Cependant, contrairement à ce que Gisèle Lelouis laisse entendre, cette somme ne concerne pas chaque année mais uniquement l’année 2023. L’auteur a réalisé d’autres analyses pour les années précédentes qui aboutissent aussi à des soldes négatifs mais moins élevés.
Cette étude présente des lacunes. Dans un entretien avec le Figaro, l’auteur admet n’avoir pas pu consulter tous les chiffres officiels de dépenses. Ces derniers ont parfois été remplacés par des estimations. De plus, il reconnaît ne pas avoir réussi à quantifier les bénéfices réels de l’éducation des immigrants et de leurs descendants. Et par ailleurs, certaines dépenses prises en compte n’ont rien à voir avec les immigrants, comme les dépenses en sécurité ou celles liées à la lutte contre l’immigration clandestine.

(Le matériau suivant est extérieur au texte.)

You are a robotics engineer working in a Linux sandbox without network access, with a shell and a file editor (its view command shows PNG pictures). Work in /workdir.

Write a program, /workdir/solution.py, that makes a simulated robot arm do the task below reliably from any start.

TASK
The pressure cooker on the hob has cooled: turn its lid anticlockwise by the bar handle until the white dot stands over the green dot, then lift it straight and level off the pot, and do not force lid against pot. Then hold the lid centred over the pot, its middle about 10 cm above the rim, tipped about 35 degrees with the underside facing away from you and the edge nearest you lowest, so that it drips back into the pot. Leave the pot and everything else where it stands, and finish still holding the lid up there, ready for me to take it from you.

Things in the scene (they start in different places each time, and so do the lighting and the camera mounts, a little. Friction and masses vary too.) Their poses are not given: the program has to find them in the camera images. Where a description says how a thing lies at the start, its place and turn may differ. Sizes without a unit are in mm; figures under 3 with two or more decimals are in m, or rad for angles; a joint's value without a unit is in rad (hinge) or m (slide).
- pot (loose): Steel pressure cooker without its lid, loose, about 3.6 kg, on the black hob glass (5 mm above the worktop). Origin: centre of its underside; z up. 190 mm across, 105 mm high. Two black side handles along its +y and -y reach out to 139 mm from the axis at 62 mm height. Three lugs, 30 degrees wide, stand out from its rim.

Les travaux de l’auteur de l’étude pointés du doigt
Il faut également nuancer ces résultats en considérant l’auteur de cette étude. Jean-Paul Gourévitch n’est ni économiste ni statisticien. Ancien consultant international sur l’Afrique, il se considère apolitique mais adhère à la théorie du grand remplacement. Il est l’auteur de plusieurs études sur le coût de l’immigration mais ses méthodes ont été critiquées pour leur manque de rigueur scientifique.
En 2014, Les éditions First avaient commissionné un livre intitulé « Les Migrations pour les nuls » à Jean-Paul Gourévitch. En réaction, Virginie Guiraudon, directrice de recherche au Centre d’études européennes de Sciences Po, a pointé du doigt une manipulation des chiffres. Selon elle, ils sont utilisés de manière arbitraire, presque sans références, et contribuent à alimenter un discours anti-immigrés.
Est-il vraiment possible de calculer le coût de l’immigration ?
La question fondamentale demeure : est-il possible de chiffrer réellement le coût ou les bénéfices de l’immigration ? « C’est un calcul impossible », affirmait l’historien Benjamin Stora. Selon lui, « l’immigration contribue également à l’influence internationale de la France, que ce soit à travers la culture, les affaires ou la diplomatie ».
Il est en effet très difficile d’évaluer précisément les bénéfices de l’immigration. Néanmoins, d’autres études sérieuses ont été réalisées, avec des conclusions différentes. Par exemple, en 2021, des chercheurs universitaires de Lille ont publié une étude couvrant la période de 1979 à 2011. Celle-ci conclut également à un solde négatif, mais d’un maximum de 10 milliards d’euros, loin des 54 milliards d’euros avancés par Jean-Paul Gourévitch.